Arts & Culture

“Over There and Everywhere” includes world premiere musical performance

Ontranto

The HMS Otranto disaster inspired F.A. Warth’s “Consolation,” a musical composition premiering at Oglethorpe University.

Sunday’s “Over There and Everywhere: Music of the WWI Era” concert performed by Oglethorpe Director of Music Dr. Brent Runnels and Dr. Wanda Yang Temko, Affiliate Artist in Voice at Oglethorpe, will include the world premiere of a World War I-inspired piano and voice composition.

The short song, “Consolation,” was written by Savannah’s F.A Warth to honor the loss of the soldiers on the HMS Otranto, a WWI U.S. troopship that sank off the Scottish island of Islay in hurricane weather after ramming another Allied troopship.

A grieving father, Warth dedicated “Consolation” to “the memory of my son Williams Eugene Warth and his comrades who lost their lives on U.S. Transport Otranto, October 6, 1918.” The song has never been performed in public.

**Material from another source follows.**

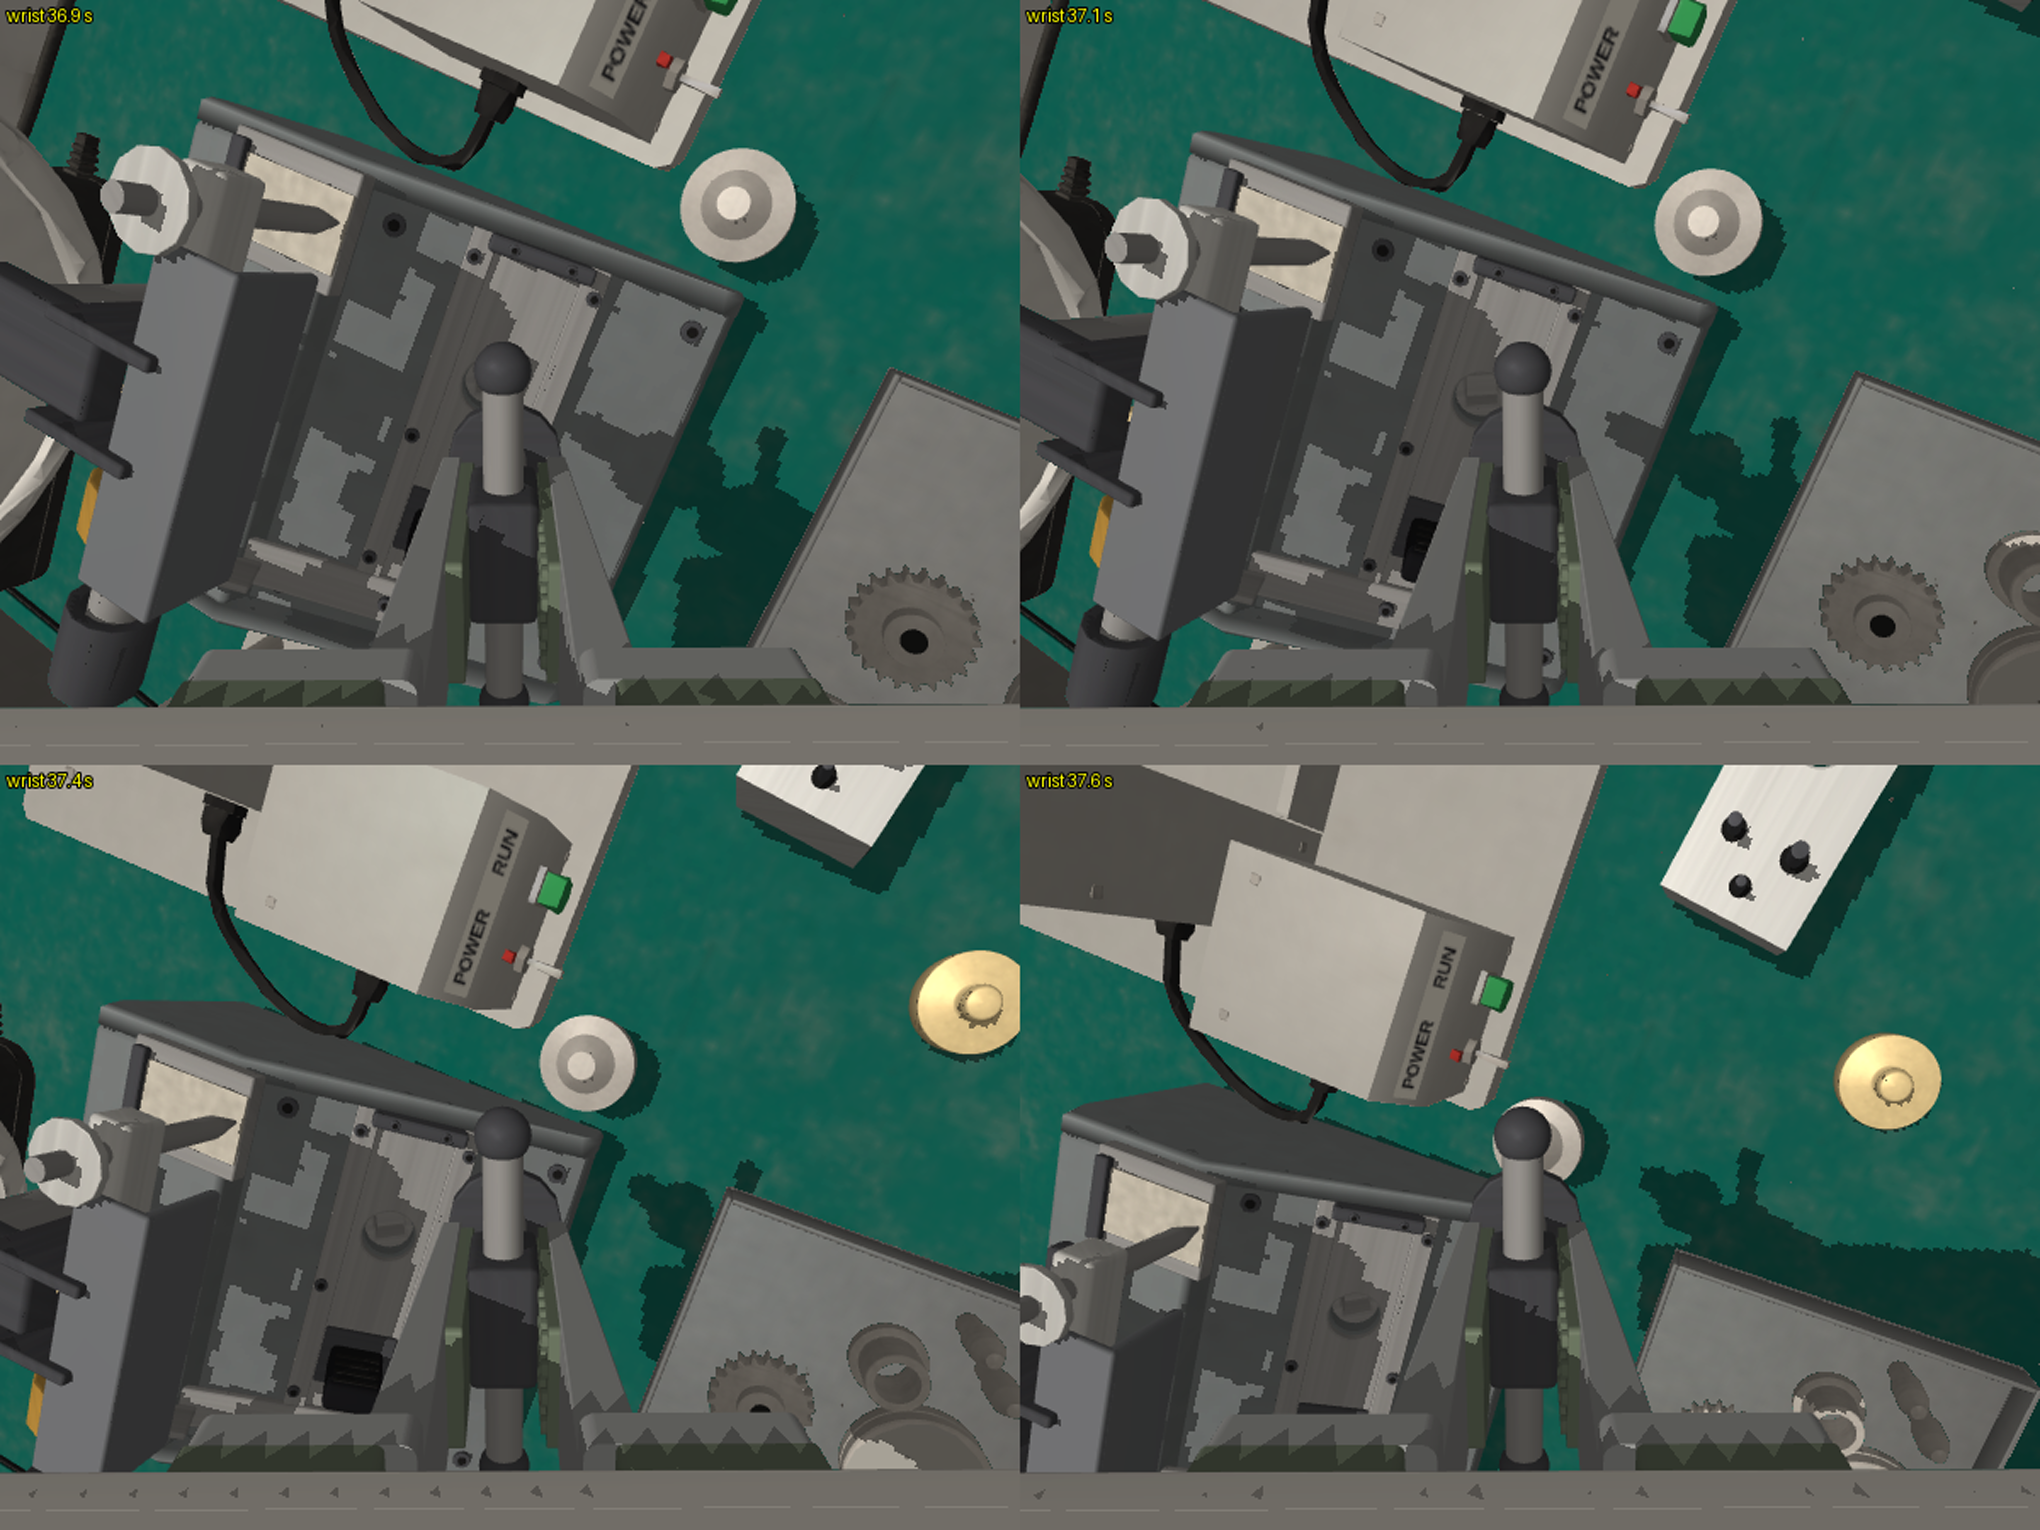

Most of the 470 killed onboard the Otranto were American soldiers from Georgia. More than 600 other soldiers were able to make their way to safety. Kilchoman Cemetery on the island of Islay is a burial ground for the soldiers lost in this tragedy. The Otranto tragedy is well-documented in R. Neil Scott’s book, Many Were Held by the Sea

“Over There and Everywhere,” to be held in the Oglethorpe University Museum of Art, is part of World War I: 100th Anniversary Commemoration, a campus-wide, semester-long effort to commemorate the history of the war.